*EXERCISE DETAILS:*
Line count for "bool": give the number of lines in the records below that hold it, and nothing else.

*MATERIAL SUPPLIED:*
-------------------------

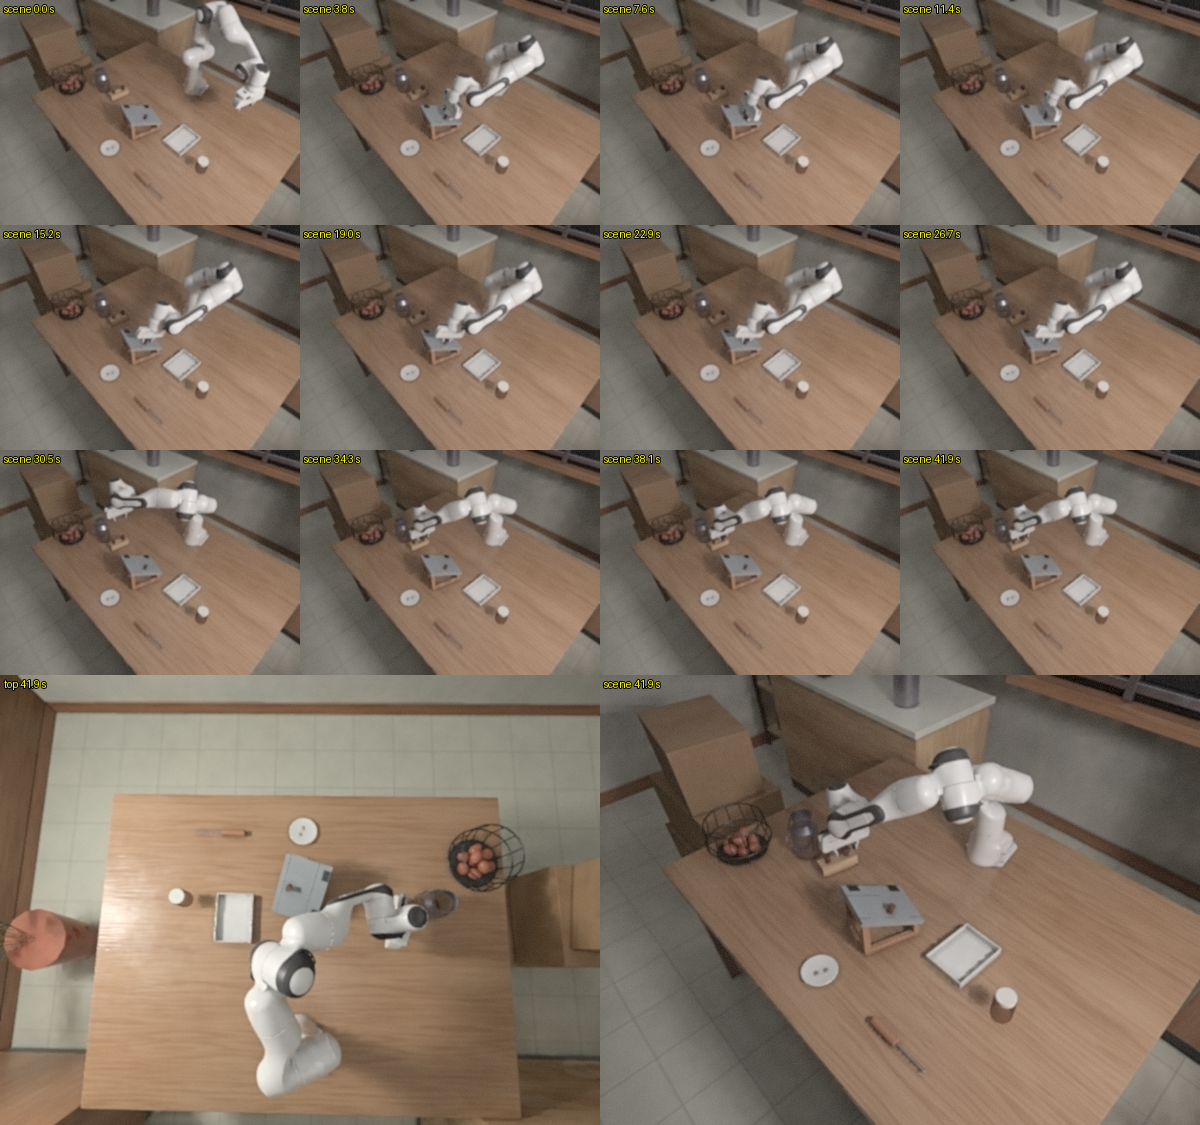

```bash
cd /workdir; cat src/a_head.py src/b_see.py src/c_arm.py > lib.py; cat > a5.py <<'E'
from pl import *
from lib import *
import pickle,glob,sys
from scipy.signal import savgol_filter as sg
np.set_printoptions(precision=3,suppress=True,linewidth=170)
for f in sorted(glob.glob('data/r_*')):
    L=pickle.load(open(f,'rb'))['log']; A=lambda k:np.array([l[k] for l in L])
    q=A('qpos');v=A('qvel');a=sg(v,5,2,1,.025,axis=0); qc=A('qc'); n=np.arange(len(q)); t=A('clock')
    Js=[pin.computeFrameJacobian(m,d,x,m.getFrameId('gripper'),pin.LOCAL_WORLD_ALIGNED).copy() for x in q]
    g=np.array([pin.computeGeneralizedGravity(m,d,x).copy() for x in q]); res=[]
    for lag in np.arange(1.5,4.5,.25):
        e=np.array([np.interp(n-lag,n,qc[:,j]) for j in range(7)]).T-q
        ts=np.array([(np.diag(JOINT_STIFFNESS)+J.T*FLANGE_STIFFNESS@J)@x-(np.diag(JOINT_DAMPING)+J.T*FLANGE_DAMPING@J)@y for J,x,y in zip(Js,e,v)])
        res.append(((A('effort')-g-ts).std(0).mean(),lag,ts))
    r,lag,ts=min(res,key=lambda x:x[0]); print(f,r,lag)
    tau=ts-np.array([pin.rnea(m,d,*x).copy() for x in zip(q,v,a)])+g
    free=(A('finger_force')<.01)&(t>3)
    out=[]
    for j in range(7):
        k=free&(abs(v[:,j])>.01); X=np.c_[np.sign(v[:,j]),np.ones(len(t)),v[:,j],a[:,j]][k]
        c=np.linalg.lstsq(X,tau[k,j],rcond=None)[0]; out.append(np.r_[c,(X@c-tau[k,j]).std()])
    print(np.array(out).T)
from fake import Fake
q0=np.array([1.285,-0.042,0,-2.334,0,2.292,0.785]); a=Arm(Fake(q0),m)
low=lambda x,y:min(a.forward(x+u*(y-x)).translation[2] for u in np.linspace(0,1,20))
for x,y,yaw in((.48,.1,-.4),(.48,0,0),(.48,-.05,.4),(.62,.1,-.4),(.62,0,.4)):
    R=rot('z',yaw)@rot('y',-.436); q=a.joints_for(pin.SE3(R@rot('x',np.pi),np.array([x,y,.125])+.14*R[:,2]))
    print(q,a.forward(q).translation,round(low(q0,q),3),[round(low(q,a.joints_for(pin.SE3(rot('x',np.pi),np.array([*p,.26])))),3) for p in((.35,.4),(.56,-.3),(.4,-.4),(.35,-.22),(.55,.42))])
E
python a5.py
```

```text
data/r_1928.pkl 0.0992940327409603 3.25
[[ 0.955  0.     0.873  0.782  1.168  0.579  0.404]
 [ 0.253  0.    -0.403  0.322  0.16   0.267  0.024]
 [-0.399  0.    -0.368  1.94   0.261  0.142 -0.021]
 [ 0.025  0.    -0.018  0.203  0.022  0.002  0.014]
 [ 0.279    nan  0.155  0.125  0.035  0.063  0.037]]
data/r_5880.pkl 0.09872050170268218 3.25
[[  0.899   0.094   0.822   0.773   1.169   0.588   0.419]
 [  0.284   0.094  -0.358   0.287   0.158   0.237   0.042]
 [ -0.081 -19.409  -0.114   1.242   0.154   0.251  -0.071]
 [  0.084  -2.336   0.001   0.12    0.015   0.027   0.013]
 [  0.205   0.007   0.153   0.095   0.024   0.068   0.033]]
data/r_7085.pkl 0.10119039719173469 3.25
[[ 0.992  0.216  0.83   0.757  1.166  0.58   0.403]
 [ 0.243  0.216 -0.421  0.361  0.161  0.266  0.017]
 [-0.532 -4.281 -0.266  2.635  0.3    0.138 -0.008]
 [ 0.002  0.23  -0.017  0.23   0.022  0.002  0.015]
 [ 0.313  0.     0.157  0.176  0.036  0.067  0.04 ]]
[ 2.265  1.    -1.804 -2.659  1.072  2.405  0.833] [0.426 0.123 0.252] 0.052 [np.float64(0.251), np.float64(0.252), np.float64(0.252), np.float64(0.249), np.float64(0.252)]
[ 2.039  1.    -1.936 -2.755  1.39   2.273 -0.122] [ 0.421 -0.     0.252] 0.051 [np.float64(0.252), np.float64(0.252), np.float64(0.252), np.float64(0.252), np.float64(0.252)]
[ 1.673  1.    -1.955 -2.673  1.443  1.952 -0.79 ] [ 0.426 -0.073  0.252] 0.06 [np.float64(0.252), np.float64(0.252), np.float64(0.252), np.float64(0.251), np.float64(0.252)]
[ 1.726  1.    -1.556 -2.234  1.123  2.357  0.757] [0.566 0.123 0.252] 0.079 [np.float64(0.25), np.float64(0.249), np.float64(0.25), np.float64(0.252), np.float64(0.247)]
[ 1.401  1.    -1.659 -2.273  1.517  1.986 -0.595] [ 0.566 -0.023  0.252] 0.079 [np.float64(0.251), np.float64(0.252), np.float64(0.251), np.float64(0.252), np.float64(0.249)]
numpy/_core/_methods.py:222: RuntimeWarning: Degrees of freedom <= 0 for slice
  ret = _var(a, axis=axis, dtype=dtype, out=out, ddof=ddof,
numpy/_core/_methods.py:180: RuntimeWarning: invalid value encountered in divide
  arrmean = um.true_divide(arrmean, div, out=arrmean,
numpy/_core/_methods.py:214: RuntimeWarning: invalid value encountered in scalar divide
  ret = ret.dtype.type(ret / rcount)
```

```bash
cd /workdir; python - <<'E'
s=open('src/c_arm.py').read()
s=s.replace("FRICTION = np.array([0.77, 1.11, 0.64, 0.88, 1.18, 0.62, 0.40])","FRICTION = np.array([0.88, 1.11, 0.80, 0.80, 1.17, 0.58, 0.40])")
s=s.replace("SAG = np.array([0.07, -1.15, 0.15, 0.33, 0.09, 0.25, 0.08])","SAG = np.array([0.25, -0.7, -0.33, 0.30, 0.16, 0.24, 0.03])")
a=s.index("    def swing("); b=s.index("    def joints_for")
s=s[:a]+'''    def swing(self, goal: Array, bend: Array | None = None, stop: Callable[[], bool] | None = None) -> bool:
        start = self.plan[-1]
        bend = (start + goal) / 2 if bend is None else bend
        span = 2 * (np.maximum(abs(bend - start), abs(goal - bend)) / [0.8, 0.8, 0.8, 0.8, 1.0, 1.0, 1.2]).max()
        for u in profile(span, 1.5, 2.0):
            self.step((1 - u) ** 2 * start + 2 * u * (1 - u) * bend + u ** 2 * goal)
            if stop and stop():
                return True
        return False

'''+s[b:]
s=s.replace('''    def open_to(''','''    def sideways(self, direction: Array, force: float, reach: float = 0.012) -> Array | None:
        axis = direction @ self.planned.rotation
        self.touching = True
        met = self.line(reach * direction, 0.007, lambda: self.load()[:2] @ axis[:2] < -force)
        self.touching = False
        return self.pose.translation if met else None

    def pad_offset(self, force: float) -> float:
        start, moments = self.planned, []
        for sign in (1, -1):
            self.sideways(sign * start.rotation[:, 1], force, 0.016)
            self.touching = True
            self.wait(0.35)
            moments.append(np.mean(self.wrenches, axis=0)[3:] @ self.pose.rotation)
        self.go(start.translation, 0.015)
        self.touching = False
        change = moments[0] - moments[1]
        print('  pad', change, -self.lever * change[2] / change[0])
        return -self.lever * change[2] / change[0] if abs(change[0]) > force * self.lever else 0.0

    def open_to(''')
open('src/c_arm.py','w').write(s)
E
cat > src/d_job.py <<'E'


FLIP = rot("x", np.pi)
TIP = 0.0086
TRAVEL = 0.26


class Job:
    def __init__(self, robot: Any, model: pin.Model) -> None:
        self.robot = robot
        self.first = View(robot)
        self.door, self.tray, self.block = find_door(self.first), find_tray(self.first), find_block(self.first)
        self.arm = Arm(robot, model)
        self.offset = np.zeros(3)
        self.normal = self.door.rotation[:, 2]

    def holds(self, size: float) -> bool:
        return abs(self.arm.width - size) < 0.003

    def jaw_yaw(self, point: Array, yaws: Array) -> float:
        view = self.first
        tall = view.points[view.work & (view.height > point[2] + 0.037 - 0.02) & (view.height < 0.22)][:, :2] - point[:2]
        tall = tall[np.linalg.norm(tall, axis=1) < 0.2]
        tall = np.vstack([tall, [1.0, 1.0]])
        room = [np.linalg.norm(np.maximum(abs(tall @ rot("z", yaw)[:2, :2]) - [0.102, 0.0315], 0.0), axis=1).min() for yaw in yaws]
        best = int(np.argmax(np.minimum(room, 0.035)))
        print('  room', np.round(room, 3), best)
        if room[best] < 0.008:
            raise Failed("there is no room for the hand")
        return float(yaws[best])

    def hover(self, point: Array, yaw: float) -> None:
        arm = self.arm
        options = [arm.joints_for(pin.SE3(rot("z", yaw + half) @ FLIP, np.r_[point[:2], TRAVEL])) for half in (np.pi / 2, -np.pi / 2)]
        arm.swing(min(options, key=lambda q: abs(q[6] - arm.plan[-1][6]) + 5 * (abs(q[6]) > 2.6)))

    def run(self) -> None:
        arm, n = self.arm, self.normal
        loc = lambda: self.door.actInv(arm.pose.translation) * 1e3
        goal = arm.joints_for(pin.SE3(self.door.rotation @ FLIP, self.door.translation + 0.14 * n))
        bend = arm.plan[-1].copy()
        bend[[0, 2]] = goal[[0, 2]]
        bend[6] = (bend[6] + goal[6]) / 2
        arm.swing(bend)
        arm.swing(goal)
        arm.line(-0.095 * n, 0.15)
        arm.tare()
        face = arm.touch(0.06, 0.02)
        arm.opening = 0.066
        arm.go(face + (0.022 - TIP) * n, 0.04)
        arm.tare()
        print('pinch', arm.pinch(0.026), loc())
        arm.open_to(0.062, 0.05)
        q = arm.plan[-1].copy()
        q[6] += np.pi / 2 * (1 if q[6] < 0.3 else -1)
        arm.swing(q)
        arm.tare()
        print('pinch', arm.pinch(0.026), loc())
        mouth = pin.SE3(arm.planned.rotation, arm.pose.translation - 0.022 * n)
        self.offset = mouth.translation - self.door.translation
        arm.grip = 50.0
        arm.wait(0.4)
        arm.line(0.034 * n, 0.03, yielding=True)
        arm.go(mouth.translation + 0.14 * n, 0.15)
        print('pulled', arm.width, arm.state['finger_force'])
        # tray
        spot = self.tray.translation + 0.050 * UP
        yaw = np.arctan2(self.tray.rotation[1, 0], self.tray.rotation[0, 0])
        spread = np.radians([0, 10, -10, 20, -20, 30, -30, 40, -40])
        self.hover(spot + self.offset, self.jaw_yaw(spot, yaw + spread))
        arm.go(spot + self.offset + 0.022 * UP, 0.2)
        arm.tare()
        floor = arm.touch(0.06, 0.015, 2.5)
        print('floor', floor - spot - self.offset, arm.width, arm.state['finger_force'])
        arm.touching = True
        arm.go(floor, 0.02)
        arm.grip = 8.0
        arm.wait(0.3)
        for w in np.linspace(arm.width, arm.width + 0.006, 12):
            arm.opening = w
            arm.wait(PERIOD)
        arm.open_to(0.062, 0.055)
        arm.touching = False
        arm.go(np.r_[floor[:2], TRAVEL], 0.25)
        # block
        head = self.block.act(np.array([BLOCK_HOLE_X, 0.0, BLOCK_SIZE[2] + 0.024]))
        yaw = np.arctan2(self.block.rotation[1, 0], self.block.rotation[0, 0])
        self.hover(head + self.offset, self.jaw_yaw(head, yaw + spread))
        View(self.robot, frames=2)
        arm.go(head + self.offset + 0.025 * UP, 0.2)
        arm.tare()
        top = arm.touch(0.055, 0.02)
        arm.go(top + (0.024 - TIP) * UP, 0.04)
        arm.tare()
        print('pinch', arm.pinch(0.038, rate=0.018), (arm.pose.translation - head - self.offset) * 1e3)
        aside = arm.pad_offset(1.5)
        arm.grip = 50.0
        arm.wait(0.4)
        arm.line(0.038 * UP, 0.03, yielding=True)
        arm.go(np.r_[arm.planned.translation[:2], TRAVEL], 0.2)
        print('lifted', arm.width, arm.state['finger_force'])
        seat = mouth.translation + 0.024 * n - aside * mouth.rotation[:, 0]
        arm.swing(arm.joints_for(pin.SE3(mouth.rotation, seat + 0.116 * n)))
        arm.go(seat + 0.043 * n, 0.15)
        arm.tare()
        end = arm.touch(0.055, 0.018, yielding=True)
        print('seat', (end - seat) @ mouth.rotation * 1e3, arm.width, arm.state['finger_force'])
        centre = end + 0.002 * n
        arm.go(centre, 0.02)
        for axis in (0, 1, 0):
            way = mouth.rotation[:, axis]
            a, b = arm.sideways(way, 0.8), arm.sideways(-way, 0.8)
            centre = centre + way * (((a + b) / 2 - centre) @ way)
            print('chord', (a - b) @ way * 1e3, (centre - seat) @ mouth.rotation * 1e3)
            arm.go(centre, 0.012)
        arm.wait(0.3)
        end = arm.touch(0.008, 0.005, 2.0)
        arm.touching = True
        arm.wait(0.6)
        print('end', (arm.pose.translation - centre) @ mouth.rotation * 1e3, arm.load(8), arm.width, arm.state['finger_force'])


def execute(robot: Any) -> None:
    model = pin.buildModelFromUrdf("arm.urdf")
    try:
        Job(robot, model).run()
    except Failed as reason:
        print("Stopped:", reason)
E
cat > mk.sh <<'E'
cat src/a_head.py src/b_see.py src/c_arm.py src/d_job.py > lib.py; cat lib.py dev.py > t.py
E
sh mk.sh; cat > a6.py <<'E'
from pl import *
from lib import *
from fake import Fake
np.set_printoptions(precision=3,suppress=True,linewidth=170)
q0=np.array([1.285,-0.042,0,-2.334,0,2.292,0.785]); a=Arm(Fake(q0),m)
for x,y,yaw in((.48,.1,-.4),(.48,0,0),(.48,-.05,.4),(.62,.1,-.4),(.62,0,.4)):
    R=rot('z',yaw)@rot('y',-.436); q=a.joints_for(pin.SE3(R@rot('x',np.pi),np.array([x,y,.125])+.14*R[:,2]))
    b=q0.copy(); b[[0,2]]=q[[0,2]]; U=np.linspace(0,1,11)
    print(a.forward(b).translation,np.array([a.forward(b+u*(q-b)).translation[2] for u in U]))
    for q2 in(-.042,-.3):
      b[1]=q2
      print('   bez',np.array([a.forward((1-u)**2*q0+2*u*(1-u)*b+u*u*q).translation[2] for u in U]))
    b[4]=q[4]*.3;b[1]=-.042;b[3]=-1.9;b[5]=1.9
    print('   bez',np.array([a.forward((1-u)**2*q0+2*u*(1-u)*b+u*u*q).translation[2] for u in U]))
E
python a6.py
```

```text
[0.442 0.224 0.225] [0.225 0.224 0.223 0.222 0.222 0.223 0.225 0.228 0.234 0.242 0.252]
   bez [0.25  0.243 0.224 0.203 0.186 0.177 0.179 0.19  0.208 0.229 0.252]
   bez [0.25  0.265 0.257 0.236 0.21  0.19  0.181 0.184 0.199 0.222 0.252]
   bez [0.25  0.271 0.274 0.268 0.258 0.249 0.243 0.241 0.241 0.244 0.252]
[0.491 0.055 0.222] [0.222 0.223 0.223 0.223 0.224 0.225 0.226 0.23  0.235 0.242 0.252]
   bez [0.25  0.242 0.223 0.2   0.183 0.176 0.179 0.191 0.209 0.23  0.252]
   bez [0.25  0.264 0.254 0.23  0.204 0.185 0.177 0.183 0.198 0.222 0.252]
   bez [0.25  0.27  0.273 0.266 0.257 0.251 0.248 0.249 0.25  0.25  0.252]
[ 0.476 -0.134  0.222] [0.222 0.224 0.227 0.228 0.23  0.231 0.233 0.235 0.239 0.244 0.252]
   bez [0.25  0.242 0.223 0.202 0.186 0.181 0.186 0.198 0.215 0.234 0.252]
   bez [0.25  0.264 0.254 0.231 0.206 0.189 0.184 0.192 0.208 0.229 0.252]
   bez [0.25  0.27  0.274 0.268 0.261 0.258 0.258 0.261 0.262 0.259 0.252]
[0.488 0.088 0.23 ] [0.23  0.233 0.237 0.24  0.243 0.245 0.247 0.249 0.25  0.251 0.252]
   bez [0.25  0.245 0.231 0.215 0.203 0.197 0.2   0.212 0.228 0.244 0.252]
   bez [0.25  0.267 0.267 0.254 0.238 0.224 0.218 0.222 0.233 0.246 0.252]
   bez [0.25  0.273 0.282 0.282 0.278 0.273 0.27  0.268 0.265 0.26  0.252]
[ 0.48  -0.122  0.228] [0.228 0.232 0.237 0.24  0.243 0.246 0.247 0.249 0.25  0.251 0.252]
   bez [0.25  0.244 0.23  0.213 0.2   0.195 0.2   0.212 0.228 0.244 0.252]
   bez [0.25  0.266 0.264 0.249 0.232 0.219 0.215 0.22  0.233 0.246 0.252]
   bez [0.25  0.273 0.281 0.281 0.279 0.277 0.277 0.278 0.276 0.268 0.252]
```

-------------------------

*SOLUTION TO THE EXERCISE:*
2